In the meantime a substantive interdepartmental project was being organized. Colonel J. R. Lovell of the Military Intelligence Service proposed on March 4 a plan for producing "the highest possible quality of intelligence on the USSR in the shortest possible time." The intelligence services of the Army, Navy, Air Forces, and State Department should have equal representation on the planning and working committees of this endeavor, soon to be known as the Defense Project. It should be subject to CIG coordination. Admiral Souers accepted the offer at once.

A Planning Committee drew up a proposal which on May 9 was incorporated into a CIG directive unanimously approved by the IAB. The Planning Committee should choose its own chairman and secretary. A coordinator from CIG should meet with the committee when appropriate; in case of disagreement within the committee he would submit the question to the DCI for decision. This DCI responsibility, however, was more fearsome in prospect than in fact. It would be some time before there could be any great decisions possible. The evidence had first to be accumulated.
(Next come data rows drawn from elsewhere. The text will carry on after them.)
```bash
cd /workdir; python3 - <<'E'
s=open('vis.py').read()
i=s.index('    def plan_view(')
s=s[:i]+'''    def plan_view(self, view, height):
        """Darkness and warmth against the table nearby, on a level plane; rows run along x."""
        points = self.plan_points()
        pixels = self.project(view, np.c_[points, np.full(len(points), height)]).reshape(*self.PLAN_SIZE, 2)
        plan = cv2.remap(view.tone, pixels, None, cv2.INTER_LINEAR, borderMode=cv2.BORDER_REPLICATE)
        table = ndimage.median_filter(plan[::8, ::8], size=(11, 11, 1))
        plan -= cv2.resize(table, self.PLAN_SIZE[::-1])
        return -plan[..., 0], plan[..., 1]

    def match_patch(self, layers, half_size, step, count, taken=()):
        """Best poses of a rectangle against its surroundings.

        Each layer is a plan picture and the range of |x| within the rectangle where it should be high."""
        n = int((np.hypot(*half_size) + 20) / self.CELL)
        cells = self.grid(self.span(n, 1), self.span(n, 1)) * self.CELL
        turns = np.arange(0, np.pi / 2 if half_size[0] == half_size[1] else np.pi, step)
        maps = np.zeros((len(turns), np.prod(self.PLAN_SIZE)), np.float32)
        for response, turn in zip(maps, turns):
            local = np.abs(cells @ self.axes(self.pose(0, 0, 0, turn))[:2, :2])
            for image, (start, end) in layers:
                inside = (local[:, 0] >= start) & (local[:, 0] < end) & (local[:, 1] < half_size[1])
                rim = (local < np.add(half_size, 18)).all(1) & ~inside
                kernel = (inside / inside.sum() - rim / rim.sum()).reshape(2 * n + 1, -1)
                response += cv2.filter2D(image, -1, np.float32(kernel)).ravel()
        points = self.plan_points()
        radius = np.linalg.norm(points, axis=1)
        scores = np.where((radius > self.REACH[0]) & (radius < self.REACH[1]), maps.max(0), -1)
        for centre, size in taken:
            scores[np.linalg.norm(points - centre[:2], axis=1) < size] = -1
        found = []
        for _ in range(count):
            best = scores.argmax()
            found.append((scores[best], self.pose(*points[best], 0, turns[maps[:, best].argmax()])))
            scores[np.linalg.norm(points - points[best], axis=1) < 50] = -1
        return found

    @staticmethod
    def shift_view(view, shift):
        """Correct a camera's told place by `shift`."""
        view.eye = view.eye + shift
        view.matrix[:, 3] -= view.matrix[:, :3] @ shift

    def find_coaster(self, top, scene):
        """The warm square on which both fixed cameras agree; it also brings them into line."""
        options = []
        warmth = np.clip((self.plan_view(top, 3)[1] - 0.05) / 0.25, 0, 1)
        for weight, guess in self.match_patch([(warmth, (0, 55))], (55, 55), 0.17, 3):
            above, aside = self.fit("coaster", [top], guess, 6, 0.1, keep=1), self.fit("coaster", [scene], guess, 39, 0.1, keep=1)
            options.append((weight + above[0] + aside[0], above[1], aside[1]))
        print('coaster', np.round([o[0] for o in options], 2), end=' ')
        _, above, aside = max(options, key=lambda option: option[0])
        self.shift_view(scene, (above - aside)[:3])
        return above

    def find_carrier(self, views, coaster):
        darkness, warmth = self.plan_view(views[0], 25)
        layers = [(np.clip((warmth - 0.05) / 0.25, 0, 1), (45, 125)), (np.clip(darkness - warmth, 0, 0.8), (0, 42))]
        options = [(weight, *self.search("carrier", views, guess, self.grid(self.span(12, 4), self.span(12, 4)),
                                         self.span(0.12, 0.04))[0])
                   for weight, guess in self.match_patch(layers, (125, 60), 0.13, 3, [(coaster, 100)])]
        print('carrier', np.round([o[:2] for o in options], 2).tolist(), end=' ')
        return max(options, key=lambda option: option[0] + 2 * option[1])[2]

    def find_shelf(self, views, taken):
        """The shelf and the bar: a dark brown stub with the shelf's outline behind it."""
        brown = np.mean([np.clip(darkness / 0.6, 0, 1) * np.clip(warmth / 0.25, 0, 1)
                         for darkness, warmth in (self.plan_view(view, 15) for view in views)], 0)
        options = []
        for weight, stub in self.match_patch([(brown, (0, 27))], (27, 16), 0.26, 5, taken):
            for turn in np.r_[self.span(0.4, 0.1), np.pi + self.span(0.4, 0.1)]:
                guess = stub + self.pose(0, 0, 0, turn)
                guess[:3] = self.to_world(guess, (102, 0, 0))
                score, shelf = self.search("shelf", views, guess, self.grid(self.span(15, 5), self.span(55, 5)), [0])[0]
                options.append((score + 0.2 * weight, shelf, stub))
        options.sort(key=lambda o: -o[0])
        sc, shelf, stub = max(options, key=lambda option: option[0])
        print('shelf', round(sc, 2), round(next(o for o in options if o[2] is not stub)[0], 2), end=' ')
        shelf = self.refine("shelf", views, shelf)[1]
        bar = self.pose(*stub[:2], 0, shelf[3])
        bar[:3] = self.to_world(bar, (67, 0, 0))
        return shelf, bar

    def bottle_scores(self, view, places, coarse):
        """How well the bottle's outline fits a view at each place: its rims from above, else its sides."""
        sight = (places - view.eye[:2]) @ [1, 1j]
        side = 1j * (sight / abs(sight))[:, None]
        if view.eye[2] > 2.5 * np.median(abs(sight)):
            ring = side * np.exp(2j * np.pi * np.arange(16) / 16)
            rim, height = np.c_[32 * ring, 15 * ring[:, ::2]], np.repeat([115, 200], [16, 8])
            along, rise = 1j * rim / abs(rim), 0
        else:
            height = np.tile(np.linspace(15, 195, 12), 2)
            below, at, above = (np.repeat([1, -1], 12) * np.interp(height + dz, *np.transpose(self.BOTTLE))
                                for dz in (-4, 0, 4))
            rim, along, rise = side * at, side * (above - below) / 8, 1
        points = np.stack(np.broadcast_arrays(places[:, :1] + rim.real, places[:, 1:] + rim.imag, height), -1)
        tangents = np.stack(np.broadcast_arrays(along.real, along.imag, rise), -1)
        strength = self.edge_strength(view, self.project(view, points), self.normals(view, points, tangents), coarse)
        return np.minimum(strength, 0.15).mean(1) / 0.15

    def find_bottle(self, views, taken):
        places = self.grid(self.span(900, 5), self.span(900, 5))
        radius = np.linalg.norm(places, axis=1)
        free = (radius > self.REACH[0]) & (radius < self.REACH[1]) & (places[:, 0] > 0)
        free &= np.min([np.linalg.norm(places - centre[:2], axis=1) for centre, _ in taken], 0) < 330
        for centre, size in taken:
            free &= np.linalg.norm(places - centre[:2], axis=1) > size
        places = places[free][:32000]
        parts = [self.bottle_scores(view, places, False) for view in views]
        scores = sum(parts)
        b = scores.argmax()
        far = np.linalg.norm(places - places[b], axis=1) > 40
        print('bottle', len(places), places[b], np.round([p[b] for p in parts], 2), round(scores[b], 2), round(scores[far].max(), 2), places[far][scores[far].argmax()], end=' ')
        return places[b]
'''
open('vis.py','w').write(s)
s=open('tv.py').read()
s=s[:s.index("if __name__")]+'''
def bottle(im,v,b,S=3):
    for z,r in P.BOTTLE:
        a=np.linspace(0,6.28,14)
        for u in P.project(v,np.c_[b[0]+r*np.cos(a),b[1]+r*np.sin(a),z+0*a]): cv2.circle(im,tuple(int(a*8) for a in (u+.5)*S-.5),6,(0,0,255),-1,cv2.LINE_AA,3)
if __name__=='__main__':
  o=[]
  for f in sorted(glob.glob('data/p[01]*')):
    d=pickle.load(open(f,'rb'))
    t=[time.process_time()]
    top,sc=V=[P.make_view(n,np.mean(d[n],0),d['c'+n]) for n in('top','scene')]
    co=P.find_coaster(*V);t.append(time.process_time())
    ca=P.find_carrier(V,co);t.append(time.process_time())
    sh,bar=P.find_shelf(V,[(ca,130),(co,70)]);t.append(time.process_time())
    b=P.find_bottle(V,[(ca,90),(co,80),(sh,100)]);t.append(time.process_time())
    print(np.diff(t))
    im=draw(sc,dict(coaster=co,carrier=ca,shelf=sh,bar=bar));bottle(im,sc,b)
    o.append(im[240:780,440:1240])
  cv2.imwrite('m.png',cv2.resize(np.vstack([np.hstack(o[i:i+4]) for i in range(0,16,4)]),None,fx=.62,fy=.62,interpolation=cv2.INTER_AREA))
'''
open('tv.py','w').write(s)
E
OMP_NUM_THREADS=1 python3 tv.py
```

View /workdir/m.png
It was the Working Committee, under the chairmanship of the secretary of the Planning Committee, with the CIG coordinator acting in advisory capacity, that had the first and most important job. It was to compile a veritable encyclopedia of "all types of factual strategic intelligence on the USSR." From this Strategic Intelligence Digest the member agencies would individually prepare Strategic Intelligence Estimates as required to meet their own needs or when requested by the DCI. Whenever "the national interest" required it, the CIG too could prepare estimates from the Strategic Intelligence Digest. But there was no attempt to establish here a single national intelligence estimate which should govern the thinking of all agencies concerned.

The CIG Central Reports Staff was still too small to undertake this extraordinary project, but it would not have been assigned it anyway. The plan originated in the Military Intelligence Service. Its military advocates looked to CIG for a coordinator and for editorial assistance on the Working Committee, but they considered it primarily their own affair. CIG had still to establish its right to means of its own for procuring and processing the raw materials of intelligence. Its central facilities had yet to become so useful to the departments that their intelligence officers would rely on it for services of common concern.

The first task of the Working Committee was to review the papers of the Joint Intelligence Staff on the Soviet Union. This took a couple of months. By June 4, however, an outline had been made and allocations of the work planned. The use of task forces, interdepartmental committees, was rejected on grounds of security; an agency's files would have to be opened to persons not under its control. Instead, the work was assigned by subject to particular agencies, sometimes illogically. For example, the Military Intelligence Service was charged at first with preparing certain economic and political data. Later the plan was revised so that the greater portion of the political material was allotted to the State Department.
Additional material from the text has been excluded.